BAB 11

Jalanan kota Sapporo lenggang akan orang lalu lalang. Hanya ada orang bersepeda dan berjalan kaki saat sore hari seperti saat ini. Ada yang berjalan dengan pasangan, teman, atau bahkan keluarga dan beberapa berjalan seorang diri seperti aku.

Aku melihat ponsel digenggamanku berharap ada satu panggilan dari Mas Ali di sana. Nyatanya tak ada kabar apapun dari Mas Ali. Sebenarnya apa yang terjadi? Kenapa Mas Ali seolah melupakan aku saat panggilan itu masuk? Mas Ali juga melupakan setiap kata yg ia katakan sebelumnya.

"Ya Allah, kenapa ini lebih menyakitkan.... Kenapa Mas Ali dapat secepat itu berubah?"

Air mata pun mengalir. Nyeri di hati sudah pasti nyata adanya. Istri mama tak sakit, tak cemburu, tak curiga bila suami yang ia cintai bahkan meninggalkannya di tempat dan ia pergi tak tahu kemana.

Aku menundukkan pandangan menatap jalan, air mata terus mengalir deras. "Maafin hamba Ya Allah, hamba kecewa pada suami hamba sendiri hanya karena hal kecil seperti ini." Gumamku dengan sangat pelan.

Kepalaku terasa sangat sakit, perutku kembali perih, sangat perih.
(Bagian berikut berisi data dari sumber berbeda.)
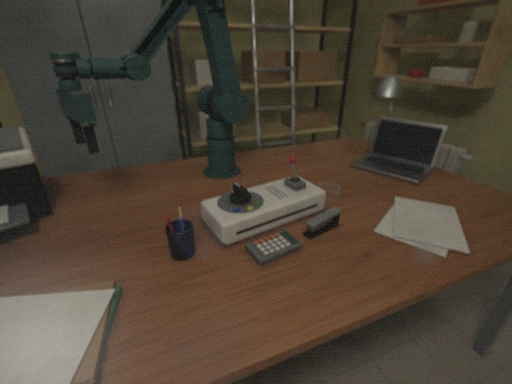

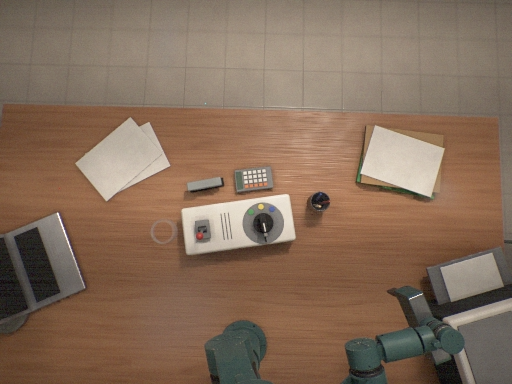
Ini adalah perpaduan rasa sakit yang benar-benar sempurna. Sakit yang diberikan oleh Mas Ali, berpadu dengan sakit liver disorders yang aku idap.

Bumi seperti berputar degan hebatnya. Aku meringis sakit, kakiku tak lagi sanggup melangkah, hingga pandangan pun menjadi gelap dan tak sadarkan diri.

****

Bau-bauan obat menyerbak tajam ke dalam indera penciumanku. Belum membuka mata untuk memastikan saja aku sudah tahu dimana sekarang aku berada. Dimana lagi selain rumah sakit? Tapi, siapa yang membawaku ke sini?

Perlahan netraku pun terbuka, menyesuaikan dengan cahaya yang kian masuk ke dalam retina.

Benar, ini rumah sakit. Tapi ini bukan rumah sakit yang biasa.

Ku lihat di sisi sebelah kiri, tak ada siapapun. Hingga suara pintu terbuka terdengar.

Ceklek!

Ku lirik dengan ekor mata. Lelaki berparas Jepang. Benar-benar Jepang. Apa dia yang menolongku?

"Sudah sadar sejak tadi?" Tanyanya menggunakan bahasa Jepang.

Aku menghela napas pelan. Netraku melihatnya yang kini berdiri di sisi samping kanan brankar. "Can you speak English?"

"Yes, I can."

"Better."

"Are you pregnant but you also have liver disease?" (Apakah Anda hamil tetapi Anda juga memiliki penyakit hati?)

Tanganku memijat dahi. Lelaki itu.... Siapa dia? Kenapa dia bisa tahu?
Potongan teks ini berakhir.